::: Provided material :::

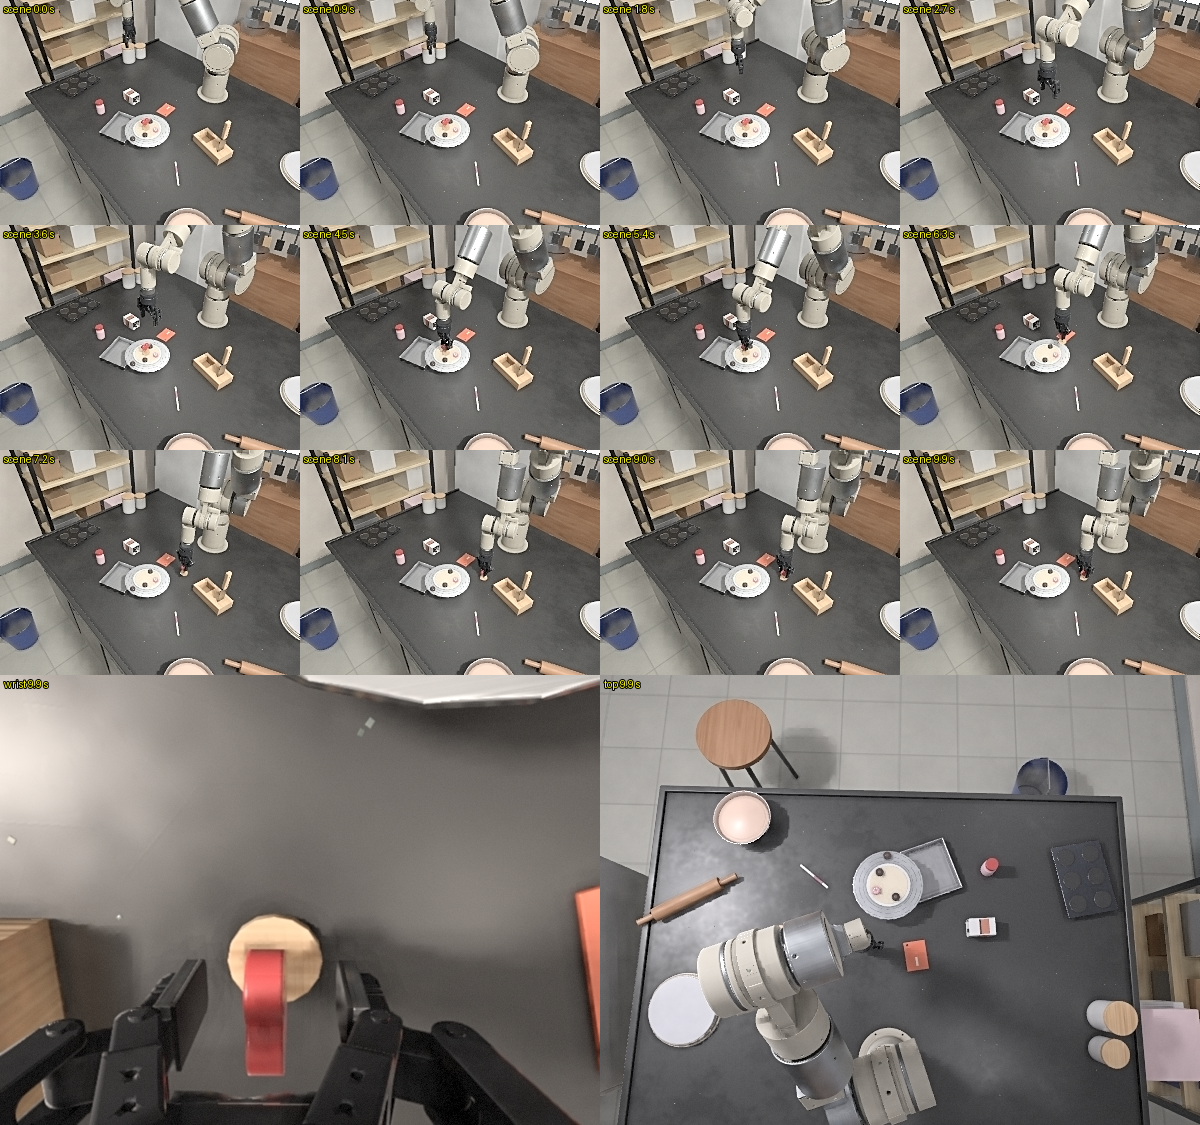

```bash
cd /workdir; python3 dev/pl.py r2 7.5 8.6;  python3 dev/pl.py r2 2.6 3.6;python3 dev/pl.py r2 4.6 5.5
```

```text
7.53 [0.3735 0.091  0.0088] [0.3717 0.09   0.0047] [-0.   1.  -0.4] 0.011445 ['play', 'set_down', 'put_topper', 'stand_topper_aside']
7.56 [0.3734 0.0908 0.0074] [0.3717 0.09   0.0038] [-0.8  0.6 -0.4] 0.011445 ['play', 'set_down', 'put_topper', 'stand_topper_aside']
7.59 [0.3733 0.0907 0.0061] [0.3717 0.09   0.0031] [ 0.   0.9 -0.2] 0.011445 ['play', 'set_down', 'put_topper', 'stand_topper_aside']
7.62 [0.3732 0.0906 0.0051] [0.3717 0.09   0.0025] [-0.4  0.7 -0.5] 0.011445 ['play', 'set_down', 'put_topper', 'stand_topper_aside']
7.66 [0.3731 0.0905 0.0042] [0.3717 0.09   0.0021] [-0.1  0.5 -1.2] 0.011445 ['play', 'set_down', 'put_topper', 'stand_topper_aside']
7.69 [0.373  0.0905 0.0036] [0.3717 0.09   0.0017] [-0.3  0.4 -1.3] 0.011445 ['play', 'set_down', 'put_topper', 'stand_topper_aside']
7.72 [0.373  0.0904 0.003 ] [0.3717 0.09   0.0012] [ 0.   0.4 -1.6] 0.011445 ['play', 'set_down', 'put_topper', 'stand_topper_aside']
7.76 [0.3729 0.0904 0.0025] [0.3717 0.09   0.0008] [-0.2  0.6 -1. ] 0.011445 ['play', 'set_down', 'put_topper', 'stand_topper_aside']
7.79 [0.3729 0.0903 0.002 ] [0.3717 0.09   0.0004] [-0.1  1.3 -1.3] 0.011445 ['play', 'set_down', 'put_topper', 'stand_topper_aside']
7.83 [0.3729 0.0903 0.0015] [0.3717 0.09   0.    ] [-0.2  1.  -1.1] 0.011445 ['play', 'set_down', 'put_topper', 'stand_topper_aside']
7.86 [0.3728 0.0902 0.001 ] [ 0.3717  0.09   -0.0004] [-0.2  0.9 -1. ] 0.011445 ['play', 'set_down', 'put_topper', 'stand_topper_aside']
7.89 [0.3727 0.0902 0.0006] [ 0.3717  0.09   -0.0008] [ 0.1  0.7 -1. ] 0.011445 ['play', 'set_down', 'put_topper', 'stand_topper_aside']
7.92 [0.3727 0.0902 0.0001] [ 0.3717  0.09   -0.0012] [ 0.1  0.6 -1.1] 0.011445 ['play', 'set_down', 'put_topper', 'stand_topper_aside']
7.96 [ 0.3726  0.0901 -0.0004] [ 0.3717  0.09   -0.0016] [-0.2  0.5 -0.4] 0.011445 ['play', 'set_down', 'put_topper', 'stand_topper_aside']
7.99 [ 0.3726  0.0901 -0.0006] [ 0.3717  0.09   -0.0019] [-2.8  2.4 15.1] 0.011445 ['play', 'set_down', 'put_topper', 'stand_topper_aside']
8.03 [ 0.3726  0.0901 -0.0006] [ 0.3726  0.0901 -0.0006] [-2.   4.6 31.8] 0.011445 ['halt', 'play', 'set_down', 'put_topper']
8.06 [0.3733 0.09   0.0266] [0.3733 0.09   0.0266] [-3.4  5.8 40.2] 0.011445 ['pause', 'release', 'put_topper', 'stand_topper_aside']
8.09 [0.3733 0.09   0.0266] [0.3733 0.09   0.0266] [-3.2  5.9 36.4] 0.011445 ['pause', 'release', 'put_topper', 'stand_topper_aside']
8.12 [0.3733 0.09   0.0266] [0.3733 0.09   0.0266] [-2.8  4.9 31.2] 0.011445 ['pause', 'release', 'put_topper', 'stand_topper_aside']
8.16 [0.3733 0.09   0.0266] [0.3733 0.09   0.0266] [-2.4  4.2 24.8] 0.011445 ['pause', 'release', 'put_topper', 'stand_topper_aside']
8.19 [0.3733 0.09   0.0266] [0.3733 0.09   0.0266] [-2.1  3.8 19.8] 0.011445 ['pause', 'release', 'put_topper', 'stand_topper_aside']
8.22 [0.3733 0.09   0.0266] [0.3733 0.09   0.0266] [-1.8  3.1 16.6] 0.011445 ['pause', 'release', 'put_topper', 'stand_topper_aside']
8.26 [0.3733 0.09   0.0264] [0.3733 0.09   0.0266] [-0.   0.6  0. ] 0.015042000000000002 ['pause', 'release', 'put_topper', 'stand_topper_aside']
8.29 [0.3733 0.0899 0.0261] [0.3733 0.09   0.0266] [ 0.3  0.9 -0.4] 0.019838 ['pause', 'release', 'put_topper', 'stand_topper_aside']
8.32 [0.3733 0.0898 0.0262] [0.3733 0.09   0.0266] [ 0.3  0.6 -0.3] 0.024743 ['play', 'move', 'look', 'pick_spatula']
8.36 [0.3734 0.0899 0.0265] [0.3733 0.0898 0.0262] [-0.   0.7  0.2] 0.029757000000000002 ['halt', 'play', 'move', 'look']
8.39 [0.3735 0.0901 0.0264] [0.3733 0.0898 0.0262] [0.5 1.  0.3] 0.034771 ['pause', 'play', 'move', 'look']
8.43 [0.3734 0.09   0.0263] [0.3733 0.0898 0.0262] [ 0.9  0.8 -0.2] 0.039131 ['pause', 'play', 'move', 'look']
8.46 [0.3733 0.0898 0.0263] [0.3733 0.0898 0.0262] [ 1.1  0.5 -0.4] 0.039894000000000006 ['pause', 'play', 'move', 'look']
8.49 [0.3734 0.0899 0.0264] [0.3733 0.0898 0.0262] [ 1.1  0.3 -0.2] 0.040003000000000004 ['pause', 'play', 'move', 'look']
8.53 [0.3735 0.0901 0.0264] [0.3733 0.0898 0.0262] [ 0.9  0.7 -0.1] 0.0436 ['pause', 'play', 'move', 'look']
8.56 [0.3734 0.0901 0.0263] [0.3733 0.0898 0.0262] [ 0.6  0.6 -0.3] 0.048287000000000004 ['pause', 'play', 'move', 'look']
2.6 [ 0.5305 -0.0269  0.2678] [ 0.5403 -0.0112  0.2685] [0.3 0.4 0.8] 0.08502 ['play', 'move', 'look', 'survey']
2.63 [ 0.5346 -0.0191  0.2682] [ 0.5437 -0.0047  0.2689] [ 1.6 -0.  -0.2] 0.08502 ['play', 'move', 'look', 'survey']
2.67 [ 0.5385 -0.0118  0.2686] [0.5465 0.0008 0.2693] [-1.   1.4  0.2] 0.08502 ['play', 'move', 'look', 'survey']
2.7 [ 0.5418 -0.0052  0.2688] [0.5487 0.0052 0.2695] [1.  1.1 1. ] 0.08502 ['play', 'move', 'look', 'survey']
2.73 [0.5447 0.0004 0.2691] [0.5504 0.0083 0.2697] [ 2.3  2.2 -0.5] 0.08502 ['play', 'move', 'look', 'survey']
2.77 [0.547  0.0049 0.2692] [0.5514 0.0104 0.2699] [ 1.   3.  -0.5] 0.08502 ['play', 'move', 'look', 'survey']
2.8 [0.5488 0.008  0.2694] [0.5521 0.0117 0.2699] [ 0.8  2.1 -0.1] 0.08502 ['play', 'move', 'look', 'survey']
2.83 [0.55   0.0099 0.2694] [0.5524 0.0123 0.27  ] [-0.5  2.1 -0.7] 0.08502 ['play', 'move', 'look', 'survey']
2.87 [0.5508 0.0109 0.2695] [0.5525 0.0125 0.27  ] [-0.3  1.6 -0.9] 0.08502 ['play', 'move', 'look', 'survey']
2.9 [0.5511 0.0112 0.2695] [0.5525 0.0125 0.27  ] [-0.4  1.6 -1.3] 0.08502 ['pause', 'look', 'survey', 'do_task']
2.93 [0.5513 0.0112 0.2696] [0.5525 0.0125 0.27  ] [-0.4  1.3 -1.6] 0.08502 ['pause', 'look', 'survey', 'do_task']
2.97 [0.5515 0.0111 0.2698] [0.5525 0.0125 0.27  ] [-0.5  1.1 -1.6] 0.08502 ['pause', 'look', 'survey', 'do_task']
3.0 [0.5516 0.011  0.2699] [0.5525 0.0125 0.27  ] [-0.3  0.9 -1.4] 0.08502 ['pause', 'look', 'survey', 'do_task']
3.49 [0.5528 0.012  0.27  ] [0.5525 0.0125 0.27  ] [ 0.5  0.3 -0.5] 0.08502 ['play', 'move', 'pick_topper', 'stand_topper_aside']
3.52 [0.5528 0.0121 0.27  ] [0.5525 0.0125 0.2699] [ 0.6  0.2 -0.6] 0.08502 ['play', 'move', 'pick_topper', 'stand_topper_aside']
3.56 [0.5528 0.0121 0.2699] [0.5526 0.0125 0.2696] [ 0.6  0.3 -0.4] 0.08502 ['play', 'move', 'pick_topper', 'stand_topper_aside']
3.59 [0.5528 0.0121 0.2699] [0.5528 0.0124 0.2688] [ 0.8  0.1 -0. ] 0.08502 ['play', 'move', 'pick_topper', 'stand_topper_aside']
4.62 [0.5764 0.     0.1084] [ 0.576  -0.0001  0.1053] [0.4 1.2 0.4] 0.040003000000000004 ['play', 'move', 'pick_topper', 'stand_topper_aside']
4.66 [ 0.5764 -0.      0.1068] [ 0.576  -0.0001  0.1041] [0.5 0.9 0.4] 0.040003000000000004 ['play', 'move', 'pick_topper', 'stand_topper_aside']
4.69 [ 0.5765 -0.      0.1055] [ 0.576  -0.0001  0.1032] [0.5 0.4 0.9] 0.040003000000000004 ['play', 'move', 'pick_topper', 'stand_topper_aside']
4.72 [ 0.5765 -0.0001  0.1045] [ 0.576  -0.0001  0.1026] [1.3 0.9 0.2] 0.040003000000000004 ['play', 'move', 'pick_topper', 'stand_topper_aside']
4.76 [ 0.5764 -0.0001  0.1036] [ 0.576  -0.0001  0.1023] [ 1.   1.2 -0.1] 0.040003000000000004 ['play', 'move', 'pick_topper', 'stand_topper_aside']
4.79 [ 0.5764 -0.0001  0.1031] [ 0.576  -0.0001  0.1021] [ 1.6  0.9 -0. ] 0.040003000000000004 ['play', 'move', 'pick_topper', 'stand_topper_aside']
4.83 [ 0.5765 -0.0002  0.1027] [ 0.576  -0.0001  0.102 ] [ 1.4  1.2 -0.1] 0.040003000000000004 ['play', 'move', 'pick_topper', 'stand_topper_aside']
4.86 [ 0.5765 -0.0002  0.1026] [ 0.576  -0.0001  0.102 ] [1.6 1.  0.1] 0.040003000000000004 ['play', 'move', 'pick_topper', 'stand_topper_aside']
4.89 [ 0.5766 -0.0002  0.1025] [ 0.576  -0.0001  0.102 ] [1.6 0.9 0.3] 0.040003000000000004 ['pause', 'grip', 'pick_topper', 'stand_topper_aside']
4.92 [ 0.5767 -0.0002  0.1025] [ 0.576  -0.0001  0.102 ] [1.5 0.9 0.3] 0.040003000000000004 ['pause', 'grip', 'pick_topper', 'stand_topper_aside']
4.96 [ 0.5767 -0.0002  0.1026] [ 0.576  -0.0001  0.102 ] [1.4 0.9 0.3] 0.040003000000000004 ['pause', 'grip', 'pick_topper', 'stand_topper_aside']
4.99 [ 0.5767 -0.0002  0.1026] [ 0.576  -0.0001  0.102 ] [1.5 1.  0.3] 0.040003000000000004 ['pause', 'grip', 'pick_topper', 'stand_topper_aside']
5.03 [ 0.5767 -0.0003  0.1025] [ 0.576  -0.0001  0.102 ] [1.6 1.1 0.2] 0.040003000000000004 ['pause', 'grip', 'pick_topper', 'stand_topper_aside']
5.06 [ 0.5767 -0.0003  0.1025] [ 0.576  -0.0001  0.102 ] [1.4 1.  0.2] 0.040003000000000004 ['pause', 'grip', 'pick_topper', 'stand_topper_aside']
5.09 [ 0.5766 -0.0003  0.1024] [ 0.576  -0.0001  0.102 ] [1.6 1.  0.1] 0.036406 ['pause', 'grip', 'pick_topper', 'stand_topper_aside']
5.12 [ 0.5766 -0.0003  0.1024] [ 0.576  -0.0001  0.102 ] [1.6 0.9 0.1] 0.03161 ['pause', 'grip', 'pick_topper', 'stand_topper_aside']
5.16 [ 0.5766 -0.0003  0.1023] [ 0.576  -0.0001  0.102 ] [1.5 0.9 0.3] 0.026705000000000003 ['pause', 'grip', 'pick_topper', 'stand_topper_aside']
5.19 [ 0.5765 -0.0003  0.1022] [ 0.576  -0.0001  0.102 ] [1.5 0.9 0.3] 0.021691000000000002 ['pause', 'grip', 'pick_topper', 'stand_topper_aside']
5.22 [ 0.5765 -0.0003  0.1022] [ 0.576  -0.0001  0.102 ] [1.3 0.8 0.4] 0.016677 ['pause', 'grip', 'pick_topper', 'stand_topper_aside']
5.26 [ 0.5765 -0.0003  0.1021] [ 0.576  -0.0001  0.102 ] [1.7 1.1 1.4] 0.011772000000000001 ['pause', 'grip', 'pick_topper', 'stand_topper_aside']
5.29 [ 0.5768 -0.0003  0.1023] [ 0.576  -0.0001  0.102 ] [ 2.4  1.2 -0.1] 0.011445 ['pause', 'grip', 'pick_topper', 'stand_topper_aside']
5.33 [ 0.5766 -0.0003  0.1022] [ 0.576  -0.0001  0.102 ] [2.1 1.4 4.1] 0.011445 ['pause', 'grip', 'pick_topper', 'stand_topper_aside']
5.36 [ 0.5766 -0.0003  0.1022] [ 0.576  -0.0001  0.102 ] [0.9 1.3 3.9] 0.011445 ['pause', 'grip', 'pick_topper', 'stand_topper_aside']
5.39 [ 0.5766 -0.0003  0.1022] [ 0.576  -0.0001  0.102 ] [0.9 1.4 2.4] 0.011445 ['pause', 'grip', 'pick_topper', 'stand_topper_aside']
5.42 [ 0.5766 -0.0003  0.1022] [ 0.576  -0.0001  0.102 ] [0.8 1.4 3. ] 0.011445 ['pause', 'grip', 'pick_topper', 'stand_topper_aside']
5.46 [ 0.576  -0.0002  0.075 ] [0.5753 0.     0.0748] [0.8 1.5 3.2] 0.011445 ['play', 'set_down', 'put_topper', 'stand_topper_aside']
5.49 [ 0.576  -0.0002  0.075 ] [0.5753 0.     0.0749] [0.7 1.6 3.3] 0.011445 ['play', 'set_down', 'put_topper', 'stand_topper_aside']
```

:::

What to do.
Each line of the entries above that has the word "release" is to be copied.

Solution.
8.06 [0.3733 0.09   0.0266] [0.3733 0.09   0.0266] [-3.4  5.8 40.2] 0.011445 ['pause', 'release', 'put_topper', 'stand_topper_aside']
8.09 [0.3733 0.09   0.0266] [0.3733 0.09   0.0266] [-3.2  5.9 36.4] 0.011445 ['pause', 'release', 'put_topper', 'stand_topper_aside']
8.12 [0.3733 0.09   0.0266] [0.3733 0.09   0.0266] [-2.8  4.9 31.2] 0.011445 ['pause', 'release', 'put_topper', 'stand_topper_aside']
8.16 [0.3733 0.09   0.0266] [0.3733 0.09   0.0266] [-2.4  4.2 24.8] 0.011445 ['pause', 'release', 'put_topper', 'stand_topper_aside']
8.19 [0.3733 0.09   0.0266] [0.3733 0.09   0.0266] [-2.1  3.8 19.8] 0.011445 ['pause', 'release', 'put_topper', 'stand_topper_aside']
8.22 [0.3733 0.09   0.0266] [0.3733 0.09   0.0266] [-1.8  3.1 16.6] 0.011445 ['pause', 'release', 'put_topper', 'stand_topper_aside']
8.26 [0.3733 0.09   0.0264] [0.3733 0.09   0.0266] [-0.   0.6  0. ] 0.015042000000000002 ['pause', 'release', 'put_topper', 'stand_topper_aside']
8.29 [0.3733 0.0899 0.0261] [0.3733 0.09   0.0266] [ 0.3  0.9 -0.4] 0.019838 ['pause', 'release', 'put_topper', 'stand_topper_aside']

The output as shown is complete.